"Pensar sociologicamente o desporto em Portugal não se afigura fácil. É estar exposto a um conjunto de saberes e de crenças que se impõem sub-repticiamente. O interesse socialmente reconhecido da prática desportiva leva a que fiquem num estado do não pensável. O sociólogo francês Pierre Bourdieu (1930-2002) recorre a uma metáfora para explicar o bom uso que convém fazer da teoria sociológica geral e que pode ser transposta para uma sociologia do desporto, lembrando-nos que os indivíduos se vergam a regularidades nas suas práticas quotidianas sem ter consciência explícita de obedecer às regras. É importante conhecer as regras de um desporto para compreender o que se joga realmente. Isso não significa que os atletas/praticantes tenham consciência de “obedecer às regras” na sua ação. O domínio das regras é, antes de mais, algo que tem a ver com a competência prática antes de ser uma operação intelectual. A aquisição pela aprendizagem de uma prática consiste na incorporação de códigos sociais múltiplos.
Um exemplo ajuda a melhor compreender os atos em função dos códigos simbólicos do desporto. Em agosto de 2014, num campeonato europeu de atletismo, o francês Mahiedine Mekhissi retirou a sua camisola antes de chegar aos 3000 metros. Foi advertido pelo comité de controle das provas. O seu comportamento não era admissível, mas não foi colocado em causa o resultado da prova. No dia seguinte, veio a desqualificação, depois de uma reclamação da delegação espanhola, transformando o se ato em “falta desportiva total”. O atleta foi acusado pela sua atitude de não ter respeitado as regras técnicas.

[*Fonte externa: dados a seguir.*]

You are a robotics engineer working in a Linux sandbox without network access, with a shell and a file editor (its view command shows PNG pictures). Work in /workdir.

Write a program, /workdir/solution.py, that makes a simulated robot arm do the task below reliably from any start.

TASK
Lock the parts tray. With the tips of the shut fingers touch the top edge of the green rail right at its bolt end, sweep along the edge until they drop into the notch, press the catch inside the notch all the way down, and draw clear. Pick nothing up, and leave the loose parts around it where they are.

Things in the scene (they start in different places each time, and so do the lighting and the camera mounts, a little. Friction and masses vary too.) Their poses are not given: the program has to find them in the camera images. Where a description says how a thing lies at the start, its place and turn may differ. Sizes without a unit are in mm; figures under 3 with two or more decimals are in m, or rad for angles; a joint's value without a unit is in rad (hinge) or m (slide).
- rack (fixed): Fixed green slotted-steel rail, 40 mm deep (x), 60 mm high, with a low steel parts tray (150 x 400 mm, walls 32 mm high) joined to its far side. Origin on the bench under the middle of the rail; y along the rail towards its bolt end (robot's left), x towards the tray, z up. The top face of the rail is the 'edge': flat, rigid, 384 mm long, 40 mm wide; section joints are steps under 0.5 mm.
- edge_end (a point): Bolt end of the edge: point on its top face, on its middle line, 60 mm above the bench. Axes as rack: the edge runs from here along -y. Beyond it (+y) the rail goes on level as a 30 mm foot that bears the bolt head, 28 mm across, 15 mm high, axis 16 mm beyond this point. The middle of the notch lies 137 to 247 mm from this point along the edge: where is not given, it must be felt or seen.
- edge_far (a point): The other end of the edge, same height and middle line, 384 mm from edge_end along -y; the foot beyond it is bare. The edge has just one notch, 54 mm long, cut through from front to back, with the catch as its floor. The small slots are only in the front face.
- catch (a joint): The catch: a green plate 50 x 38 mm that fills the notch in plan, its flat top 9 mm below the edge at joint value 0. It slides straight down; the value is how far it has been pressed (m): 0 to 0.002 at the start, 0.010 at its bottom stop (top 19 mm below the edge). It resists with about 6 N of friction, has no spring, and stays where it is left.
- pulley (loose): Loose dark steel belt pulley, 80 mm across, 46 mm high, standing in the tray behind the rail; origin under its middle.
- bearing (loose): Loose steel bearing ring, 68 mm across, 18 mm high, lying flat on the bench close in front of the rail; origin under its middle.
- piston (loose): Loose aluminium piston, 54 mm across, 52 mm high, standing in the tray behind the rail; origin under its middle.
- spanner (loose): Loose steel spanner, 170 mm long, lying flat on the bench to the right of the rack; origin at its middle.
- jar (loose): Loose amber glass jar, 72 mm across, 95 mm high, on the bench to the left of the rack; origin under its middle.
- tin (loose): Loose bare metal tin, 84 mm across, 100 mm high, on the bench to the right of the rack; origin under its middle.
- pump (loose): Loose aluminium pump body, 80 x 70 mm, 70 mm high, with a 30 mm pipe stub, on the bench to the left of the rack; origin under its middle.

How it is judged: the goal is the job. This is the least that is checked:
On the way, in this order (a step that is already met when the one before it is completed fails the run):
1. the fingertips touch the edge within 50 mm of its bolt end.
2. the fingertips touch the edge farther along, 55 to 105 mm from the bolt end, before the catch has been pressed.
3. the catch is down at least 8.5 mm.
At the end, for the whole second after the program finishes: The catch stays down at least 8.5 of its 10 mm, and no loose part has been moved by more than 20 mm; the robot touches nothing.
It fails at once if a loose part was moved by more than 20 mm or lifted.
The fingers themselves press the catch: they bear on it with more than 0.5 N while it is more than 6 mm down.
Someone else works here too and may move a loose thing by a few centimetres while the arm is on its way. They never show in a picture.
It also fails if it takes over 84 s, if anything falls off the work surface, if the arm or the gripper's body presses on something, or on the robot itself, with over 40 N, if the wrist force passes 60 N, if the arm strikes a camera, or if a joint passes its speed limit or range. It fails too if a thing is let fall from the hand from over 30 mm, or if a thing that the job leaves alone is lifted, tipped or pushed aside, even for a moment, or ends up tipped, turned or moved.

Existe uma dupla codificação da prática desportiva, que releva das próprias regras e das relações com o espaço social. É preciso ter em atenção a forma de praticar, o contexto, a situação competitiva e o “label” institucional. Existe um etnocentrismo nacional, reforçado pelo eurocentrismo dos “guardiães” do espaço desportivo. É sobre a base do poder de inculcação moral ligado ao desporto que as principais instituições, encarregadas de assegurar as funções de programação mental, tais como Escola, as religiões e os Estados, que se ampararam desta prática tão particular, para colocar ao serviço as suas visões do mundo."